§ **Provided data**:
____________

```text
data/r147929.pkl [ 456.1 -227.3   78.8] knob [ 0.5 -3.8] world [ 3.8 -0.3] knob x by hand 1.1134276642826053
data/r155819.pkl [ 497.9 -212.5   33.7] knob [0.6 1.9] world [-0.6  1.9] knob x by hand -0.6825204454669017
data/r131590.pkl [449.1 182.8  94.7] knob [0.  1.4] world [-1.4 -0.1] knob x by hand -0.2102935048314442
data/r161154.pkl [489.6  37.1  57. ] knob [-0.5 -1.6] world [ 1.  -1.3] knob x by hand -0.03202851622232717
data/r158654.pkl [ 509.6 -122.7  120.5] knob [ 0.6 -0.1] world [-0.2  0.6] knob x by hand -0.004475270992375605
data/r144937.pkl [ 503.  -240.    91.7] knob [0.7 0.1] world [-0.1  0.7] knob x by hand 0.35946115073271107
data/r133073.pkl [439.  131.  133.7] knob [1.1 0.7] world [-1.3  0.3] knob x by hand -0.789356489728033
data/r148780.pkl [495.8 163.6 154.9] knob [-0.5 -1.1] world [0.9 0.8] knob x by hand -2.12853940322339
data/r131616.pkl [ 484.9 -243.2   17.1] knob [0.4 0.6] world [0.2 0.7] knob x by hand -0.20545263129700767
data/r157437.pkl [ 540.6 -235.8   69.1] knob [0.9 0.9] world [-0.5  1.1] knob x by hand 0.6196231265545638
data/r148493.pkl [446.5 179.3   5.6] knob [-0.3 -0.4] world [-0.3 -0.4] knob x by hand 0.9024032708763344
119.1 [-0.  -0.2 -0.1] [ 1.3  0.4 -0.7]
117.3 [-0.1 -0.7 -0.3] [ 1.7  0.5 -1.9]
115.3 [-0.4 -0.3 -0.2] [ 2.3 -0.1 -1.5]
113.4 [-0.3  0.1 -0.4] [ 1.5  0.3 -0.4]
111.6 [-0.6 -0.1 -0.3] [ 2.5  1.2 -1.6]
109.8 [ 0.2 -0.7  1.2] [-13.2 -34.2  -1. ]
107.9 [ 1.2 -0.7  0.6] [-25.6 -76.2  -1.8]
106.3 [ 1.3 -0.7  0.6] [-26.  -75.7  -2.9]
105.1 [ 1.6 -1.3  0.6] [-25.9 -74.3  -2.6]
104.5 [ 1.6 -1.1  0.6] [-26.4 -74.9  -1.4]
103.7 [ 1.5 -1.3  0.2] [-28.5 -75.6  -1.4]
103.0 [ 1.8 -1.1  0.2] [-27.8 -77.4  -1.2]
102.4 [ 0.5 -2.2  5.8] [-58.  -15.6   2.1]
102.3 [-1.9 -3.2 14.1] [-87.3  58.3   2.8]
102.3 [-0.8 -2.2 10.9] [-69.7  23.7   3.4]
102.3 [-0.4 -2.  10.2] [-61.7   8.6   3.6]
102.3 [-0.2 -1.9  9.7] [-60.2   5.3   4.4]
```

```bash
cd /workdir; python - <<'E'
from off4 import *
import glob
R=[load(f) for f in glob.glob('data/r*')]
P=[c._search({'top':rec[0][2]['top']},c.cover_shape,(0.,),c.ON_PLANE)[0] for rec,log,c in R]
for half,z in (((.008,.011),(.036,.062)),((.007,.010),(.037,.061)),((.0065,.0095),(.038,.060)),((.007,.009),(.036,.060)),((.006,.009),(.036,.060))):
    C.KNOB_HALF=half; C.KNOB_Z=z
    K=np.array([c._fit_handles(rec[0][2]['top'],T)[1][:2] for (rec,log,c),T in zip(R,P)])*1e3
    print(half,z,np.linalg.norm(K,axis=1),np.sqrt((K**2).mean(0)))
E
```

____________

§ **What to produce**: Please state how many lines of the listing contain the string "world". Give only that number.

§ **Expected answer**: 11